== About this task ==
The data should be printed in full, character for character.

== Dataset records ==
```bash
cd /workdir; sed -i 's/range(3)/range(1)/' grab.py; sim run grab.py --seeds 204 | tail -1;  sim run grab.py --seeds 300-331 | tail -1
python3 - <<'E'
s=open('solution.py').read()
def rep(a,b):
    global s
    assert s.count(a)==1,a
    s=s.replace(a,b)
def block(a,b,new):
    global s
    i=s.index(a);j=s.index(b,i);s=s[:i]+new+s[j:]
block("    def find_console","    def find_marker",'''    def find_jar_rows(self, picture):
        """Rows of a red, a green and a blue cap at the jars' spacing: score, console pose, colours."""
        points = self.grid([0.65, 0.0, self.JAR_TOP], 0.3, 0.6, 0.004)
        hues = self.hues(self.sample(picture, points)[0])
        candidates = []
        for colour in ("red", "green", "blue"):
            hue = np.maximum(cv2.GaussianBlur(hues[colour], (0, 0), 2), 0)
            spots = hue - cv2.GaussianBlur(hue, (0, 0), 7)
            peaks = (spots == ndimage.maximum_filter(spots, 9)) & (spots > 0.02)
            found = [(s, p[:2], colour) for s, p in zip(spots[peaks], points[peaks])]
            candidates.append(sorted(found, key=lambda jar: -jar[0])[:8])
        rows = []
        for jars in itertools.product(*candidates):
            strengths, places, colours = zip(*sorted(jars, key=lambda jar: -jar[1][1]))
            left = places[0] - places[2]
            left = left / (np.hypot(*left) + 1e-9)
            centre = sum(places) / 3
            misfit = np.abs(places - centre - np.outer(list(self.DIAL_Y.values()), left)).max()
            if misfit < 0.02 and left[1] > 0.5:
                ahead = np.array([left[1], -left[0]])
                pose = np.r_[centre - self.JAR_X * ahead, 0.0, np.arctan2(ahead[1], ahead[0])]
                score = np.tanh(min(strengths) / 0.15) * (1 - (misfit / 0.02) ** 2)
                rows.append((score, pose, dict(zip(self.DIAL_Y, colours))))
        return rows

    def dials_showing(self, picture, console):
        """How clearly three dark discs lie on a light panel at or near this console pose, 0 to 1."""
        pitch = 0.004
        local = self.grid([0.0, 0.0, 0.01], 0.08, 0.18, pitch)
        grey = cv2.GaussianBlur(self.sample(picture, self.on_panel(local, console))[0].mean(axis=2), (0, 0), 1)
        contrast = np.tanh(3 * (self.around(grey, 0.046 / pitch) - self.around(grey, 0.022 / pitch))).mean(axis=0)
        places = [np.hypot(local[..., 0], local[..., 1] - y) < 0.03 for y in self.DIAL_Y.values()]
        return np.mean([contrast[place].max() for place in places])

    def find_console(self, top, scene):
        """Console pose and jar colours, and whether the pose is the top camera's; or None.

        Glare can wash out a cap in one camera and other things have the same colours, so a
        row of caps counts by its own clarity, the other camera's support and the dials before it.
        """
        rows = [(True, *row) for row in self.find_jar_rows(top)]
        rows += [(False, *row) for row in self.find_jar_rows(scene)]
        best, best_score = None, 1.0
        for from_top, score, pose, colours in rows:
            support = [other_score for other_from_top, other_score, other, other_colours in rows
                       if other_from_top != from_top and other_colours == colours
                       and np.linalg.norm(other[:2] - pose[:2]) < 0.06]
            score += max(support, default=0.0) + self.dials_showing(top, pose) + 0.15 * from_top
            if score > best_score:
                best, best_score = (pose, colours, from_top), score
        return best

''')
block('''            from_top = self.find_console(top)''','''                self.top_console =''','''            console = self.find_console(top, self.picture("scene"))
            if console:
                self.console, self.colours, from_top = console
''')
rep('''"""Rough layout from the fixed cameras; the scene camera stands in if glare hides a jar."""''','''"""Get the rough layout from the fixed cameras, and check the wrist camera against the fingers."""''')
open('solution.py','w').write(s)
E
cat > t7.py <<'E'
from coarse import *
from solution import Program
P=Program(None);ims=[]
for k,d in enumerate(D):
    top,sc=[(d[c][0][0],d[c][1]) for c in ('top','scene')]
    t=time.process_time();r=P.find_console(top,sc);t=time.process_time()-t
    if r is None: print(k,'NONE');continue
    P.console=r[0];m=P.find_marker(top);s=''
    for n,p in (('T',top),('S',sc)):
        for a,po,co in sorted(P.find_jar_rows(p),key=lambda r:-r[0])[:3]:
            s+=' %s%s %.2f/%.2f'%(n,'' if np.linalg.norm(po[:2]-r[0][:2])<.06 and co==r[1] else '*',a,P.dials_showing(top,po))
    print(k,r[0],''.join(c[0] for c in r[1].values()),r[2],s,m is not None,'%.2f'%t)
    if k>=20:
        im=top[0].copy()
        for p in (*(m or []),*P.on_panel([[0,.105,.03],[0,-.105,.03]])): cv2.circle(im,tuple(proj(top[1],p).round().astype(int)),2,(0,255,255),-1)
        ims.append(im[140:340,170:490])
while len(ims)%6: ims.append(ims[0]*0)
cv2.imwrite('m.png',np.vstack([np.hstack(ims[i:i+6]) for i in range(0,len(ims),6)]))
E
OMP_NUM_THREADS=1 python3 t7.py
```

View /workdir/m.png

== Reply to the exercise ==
```bash
cd /workdir; sed -i 's/range(3)/range(1)/' grab.py; sim run grab.py --seeds 204 | tail -1;  sim run grab.py --seeds 300-331 | tail -1
python3 - <<'E'
s=open('solution.py').read()
def rep(a,b):
    global s
    assert s.count(a)==1,a
    s=s.replace(a,b)
def block(a,b,new):
    global s
    i=s.index(a);j=s.index(b,i);s=s[:i]+new+s[j:]
block("    def find_console","    def find_marker",'''    def find_jar_rows(self, picture):
        """Rows of a red, a green and a blue cap at the jars' spacing: score, console pose, colours."""
        points = self.grid([0.65, 0.0, self.JAR_TOP], 0.3, 0.6, 0.004)
        hues = self.hues(self.sample(picture, points)[0])
        candidates = []
        for colour in ("red", "green", "blue"):
            hue = np.maximum(cv2.GaussianBlur(hues[colour], (0, 0), 2), 0)
            spots = hue - cv2.GaussianBlur(hue, (0, 0), 7)
            peaks = (spots == ndimage.maximum_filter(spots, 9)) & (spots > 0.02)
            found = [(s, p[:2], colour) for s, p in zip(spots[peaks], points[peaks])]
            candidates.append(sorted(found, key=lambda jar: -jar[0])[:8])
        rows = []
        for jars in itertools.product(*candidates):
            strengths, places, colours = zip(*sorted(jars, key=lambda jar: -jar[1][1]))
            left = places[0] - places[2]
            left = left / (np.hypot(*left) + 1e-9)
            centre = sum(places) / 3
            misfit = np.abs(places - centre - np.outer(list(self.DIAL_Y.values()), left)).max()
            if misfit < 0.02 and left[1] > 0.5:
                ahead = np.array([left[1], -left[0]])
                pose = np.r_[centre - self.JAR_X * ahead, 0.0, np.arctan2(ahead[1], ahead[0])]
                score = np.tanh(min(strengths) / 0.15) * (1 - (misfit / 0.02) ** 2)
                rows.append((score, pose, dict(zip(self.DIAL_Y, colours))))
        return rows

    def dials_showing(self, picture, console):
        """How clearly three dark discs lie on a light panel at or near this console pose, 0 to 1."""
        pitch = 0.004
        local = self.grid([0.0, 0.0, 0.01], 0.08, 0.18, pitch)
        grey = cv2.GaussianBlur(self.sample(picture, self.on_panel(local, console))[0].mean(axis=2), (0, 0), 1)
        contrast = np.tanh(3 * (self.around(grey, 0.046 / pitch) - self.around(grey, 0.022 / pitch))).mean(axis=0)
        places = [np.hypot(local[..., 0], local[..., 1] - y) < 0.03 for y in self.DIAL_Y.values()]
        return np.mean([contrast[place].max() for place in places])

    def find_console(self, top, scene):
        """Console pose and jar colours, and whether the pose is the top camera's; or None.

        Glare can wash out a cap in one camera and other things have the same colours, so a
        row of caps counts by its own clarity, the other camera's support and the dials before it.
        """
        rows = [(True, *row) for row in self.find_jar_rows(top)]
        rows += [(False, *row) for row in self.find_jar_rows(scene)]
        best, best_score = None, 1.0
        for from_top, score, pose, colours in rows:
            support = [other_score for other_from_top, other_score, other, other_colours in rows
                       if other_from_top != from_top and other_colours == colours
                       and np.linalg.norm(other[:2] - pose[:2]) < 0.06]
            score += max(support, default=0.0) + self.dials_showing(top, pose) + 0.15 * from_top
            if score > best_score:
                best, best_score = (pose, colours, from_top), score
        return best

''')
block('''            from_top = self.find_console(top)''','''                self.top_console =''','''            console = self.find_console(top, self.picture("scene"))
            if console:
                self.console, self.colours, from_top = console
''')
rep('''"""Rough layout from the fixed cameras; the scene camera stands in if glare hides a jar."""''','''"""Get the rough layout from the fixed cameras, and check the wrist camera against the fingers."""''')
open('solution.py','w').write(s)
E
cat > t7.py <<'E'
from coarse import *
from solution import Program
P=Program(None);ims=[]
for k,d in enumerate(D):
    top,sc=[(d[c][0][0],d[c][1]) for c in ('top','scene')]
    t=time.process_time();r=P.find_console(top,sc);t=time.process_time()-t
    if r is None: print(k,'NONE');continue
    P.console=r[0];m=P.find_marker(top);s=''
    for n,p in (('T',top),('S',sc)):
        for a,po,co in sorted(P.find_jar_rows(p),key=lambda r:-r[0])[:3]:
            s+=' %s%s %.2f/%.2f'%(n,'' if np.linalg.norm(po[:2]-r[0][:2])<.06 and co==r[1] else '*',a,P.dials_showing(top,po))
    print(k,r[0],''.join(c[0] for c in r[1].values()),r[2],s,m is not None,'%.2f'%t)
    if k>=20:
        im=top[0].copy()
        for p in (*(m or []),*P.on_panel([[0,.105,.03],[0,-.105,.03]])): cv2.circle(im,tuple(proj(top[1],p).round().astype(int)),2,(0,255,255),-1)
        ims.append(im[140:340,170:490])
while len(ims)%6: ims.append(ims[0]*0)
cv2.imwrite('m.png',np.vstack([np.hstack(ims[i:i+6]) for i in range(0,len(ims),6)]))
E
OMP_NUM_THREADS=1 python3 t7.py
```

View /workdir/m.png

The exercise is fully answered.